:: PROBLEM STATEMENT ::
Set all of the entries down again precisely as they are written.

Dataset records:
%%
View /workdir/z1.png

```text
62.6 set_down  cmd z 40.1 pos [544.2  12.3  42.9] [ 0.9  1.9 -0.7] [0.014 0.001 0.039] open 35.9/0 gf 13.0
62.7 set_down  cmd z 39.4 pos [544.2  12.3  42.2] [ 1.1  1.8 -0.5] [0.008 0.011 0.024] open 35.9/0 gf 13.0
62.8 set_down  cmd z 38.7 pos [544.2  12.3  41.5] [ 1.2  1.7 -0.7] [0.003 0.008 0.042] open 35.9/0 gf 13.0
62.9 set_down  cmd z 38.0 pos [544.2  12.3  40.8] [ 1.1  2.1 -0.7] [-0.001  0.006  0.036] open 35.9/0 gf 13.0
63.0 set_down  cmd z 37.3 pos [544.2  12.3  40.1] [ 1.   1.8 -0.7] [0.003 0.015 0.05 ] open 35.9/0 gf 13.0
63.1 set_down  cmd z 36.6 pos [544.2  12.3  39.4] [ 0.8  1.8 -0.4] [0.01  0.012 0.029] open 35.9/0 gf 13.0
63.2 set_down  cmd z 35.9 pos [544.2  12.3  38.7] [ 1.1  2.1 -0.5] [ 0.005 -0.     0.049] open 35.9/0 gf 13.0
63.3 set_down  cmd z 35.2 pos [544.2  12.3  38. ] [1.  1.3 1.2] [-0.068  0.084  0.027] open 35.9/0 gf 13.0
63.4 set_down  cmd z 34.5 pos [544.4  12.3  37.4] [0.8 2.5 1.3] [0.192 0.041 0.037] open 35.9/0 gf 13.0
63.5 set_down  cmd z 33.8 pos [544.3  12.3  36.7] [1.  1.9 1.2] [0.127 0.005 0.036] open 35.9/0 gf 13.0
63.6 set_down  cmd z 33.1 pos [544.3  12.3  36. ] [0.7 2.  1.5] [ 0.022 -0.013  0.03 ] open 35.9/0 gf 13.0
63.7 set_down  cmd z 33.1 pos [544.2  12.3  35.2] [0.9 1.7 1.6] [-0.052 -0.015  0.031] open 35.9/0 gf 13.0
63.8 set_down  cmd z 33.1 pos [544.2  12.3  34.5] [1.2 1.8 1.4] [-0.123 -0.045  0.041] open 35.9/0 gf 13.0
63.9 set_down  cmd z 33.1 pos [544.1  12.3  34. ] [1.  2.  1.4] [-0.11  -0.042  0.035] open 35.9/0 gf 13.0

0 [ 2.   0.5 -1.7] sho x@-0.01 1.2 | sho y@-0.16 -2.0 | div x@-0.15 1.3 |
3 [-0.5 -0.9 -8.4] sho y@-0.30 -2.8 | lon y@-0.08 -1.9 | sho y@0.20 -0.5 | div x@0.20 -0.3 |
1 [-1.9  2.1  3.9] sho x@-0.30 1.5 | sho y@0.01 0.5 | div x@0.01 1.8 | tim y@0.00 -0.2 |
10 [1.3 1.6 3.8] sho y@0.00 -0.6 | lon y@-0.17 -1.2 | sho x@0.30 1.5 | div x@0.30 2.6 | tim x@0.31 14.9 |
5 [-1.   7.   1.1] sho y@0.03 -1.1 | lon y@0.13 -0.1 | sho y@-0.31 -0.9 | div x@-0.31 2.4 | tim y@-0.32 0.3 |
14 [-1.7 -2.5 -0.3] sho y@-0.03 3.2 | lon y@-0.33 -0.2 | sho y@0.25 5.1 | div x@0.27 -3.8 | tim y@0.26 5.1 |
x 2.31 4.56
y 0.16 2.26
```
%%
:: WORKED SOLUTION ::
View /workdir/z1.png

```text
62.6 set_down  cmd z 40.1 pos [544.2  12.3  42.9] [ 0.9  1.9 -0.7] [0.014 0.001 0.039] open 35.9/0 gf 13.0
62.7 set_down  cmd z 39.4 pos [544.2  12.3  42.2] [ 1.1  1.8 -0.5] [0.008 0.011 0.024] open 35.9/0 gf 13.0
62.8 set_down  cmd z 38.7 pos [544.2  12.3  41.5] [ 1.2  1.7 -0.7] [0.003 0.008 0.042] open 35.9/0 gf 13.0
62.9 set_down  cmd z 38.0 pos [544.2  12.3  40.8] [ 1.1  2.1 -0.7] [-0.001  0.006  0.036] open 35.9/0 gf 13.0
63.0 set_down  cmd z 37.3 pos [544.2  12.3  40.1] [ 1.   1.8 -0.7] [0.003 0.015 0.05 ] open 35.9/0 gf 13.0
63.1 set_down  cmd z 36.6 pos [544.2  12.3  39.4] [ 0.8  1.8 -0.4] [0.01  0.012 0.029] open 35.9/0 gf 13.0
63.2 set_down  cmd z 35.9 pos [544.2  12.3  38.7] [ 1.1  2.1 -0.5] [ 0.005 -0.     0.049] open 35.9/0 gf 13.0
63.3 set_down  cmd z 35.2 pos [544.2  12.3  38. ] [1.  1.3 1.2] [-0.068  0.084  0.027] open 35.9/0 gf 13.0
63.4 set_down  cmd z 34.5 pos [544.4  12.3  37.4] [0.8 2.5 1.3] [0.192 0.041 0.037] open 35.9/0 gf 13.0
63.5 set_down  cmd z 33.8 pos [544.3  12.3  36.7] [1.  1.9 1.2] [0.127 0.005 0.036] open 35.9/0 gf 13.0
63.6 set_down  cmd z 33.1 pos [544.3  12.3  36. ] [0.7 2.  1.5] [ 0.022 -0.013  0.03 ] open 35.9/0 gf 13.0
63.7 set_down  cmd z 33.1 pos [544.2  12.3  35.2] [0.9 1.7 1.6] [-0.052 -0.015  0.031] open 35.9/0 gf 13.0
63.8 set_down  cmd z 33.1 pos [544.2  12.3  34.5] [1.2 1.8 1.4] [-0.123 -0.045  0.041] open 35.9/0 gf 13.0
63.9 set_down  cmd z 33.1 pos [544.1  12.3  34. ] [1.  2.  1.4] [-0.11  -0.042  0.035] open 35.9/0 gf 13.0

0 [ 2.   0.5 -1.7] sho x@-0.01 1.2 | sho y@-0.16 -2.0 | div x@-0.15 1.3 |
3 [-0.5 -0.9 -8.4] sho y@-0.30 -2.8 | lon y@-0.08 -1.9 | sho y@0.20 -0.5 | div x@0.20 -0.3 |
1 [-1.9  2.1  3.9] sho x@-0.30 1.5 | sho y@0.01 0.5 | div x@0.01 1.8 | tim y@0.00 -0.2 |
10 [1.3 1.6 3.8] sho y@0.00 -0.6 | lon y@-0.17 -1.2 | sho x@0.30 1.5 | div x@0.30 2.6 | tim x@0.31 14.9 |
5 [-1.   7.   1.1] sho y@0.03 -1.1 | lon y@0.13 -0.1 | sho y@-0.31 -0.9 | div x@-0.31 2.4 | tim y@-0.32 0.3 |
14 [-1.7 -2.5 -0.3] sho y@-0.03 3.2 | lon y@-0.33 -0.2 | sho y@0.25 5.1 | div x@0.27 -3.8 | tim y@0.26 5.1 |
x 2.31 4.56
y 0.16 2.26
```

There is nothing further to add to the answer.